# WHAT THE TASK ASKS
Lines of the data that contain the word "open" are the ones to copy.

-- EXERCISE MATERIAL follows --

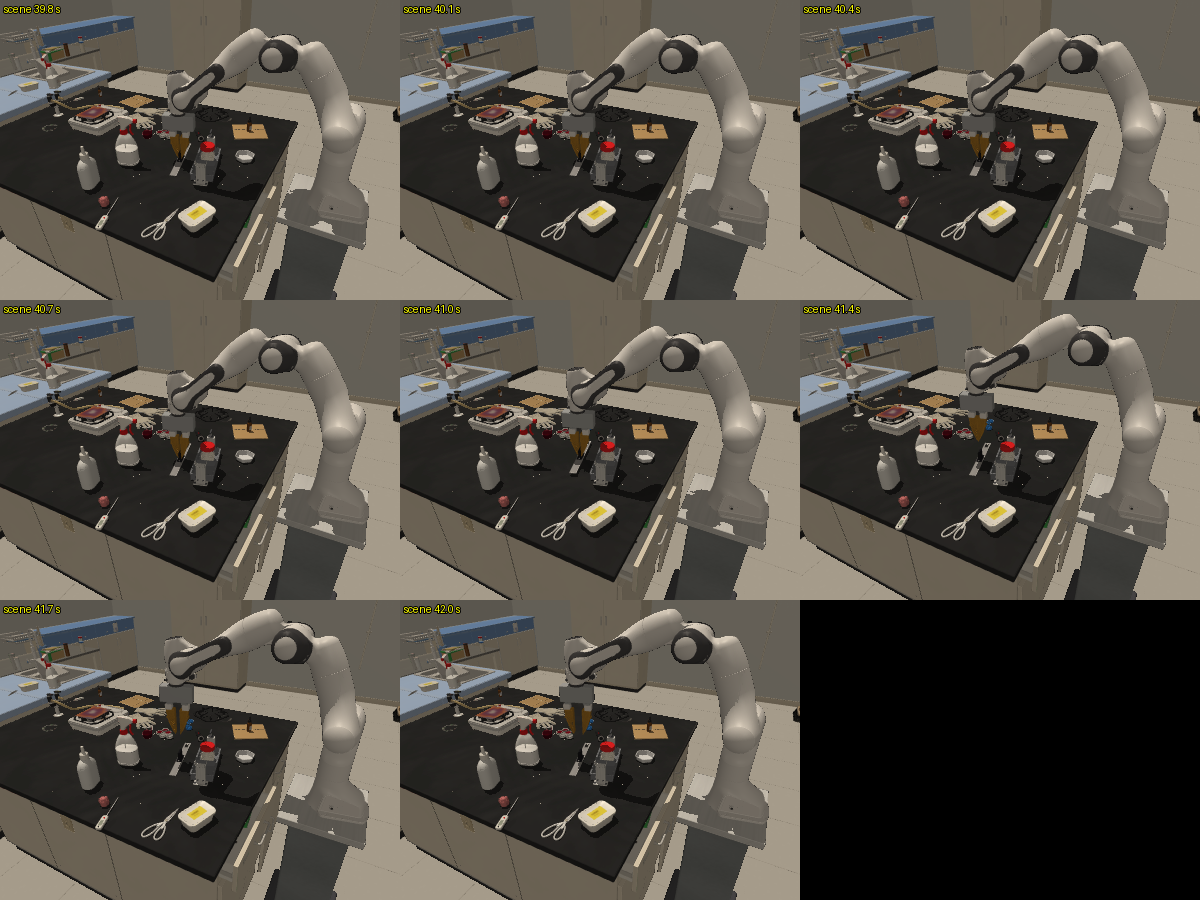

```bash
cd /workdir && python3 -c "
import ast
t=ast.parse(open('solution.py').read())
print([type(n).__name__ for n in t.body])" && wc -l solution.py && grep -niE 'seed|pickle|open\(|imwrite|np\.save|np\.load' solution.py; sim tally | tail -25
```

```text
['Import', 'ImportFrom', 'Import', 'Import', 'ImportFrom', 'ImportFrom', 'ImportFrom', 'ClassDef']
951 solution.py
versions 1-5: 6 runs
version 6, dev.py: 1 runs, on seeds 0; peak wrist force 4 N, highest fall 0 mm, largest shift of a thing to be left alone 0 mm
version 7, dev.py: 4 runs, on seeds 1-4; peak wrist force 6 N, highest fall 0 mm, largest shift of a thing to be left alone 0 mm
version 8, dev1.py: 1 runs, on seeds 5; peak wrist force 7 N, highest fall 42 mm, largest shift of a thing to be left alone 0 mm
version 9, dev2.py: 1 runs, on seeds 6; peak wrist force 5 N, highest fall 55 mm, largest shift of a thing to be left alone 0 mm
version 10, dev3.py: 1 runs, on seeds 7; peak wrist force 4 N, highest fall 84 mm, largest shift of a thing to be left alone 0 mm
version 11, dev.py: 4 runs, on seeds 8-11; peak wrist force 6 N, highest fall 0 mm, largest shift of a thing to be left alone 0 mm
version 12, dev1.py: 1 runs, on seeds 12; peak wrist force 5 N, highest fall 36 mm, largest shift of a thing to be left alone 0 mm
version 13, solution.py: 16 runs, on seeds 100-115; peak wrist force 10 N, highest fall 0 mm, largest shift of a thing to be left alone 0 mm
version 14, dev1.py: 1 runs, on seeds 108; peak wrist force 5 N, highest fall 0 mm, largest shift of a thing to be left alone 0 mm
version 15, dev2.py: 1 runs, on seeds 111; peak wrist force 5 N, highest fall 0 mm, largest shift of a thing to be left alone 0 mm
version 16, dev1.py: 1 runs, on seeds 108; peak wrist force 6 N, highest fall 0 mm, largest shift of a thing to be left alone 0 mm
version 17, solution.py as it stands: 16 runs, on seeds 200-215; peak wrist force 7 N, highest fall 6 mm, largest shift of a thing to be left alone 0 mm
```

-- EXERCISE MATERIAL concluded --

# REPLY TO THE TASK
t=ast.parse(open('solution.py').read())
print([type(n).__name__ for n in t.body])" && wc -l solution.py && grep -niE 'seed|pickle|open\(|imwrite|np\.save|np\.load' solution.py; sim tally | tail -25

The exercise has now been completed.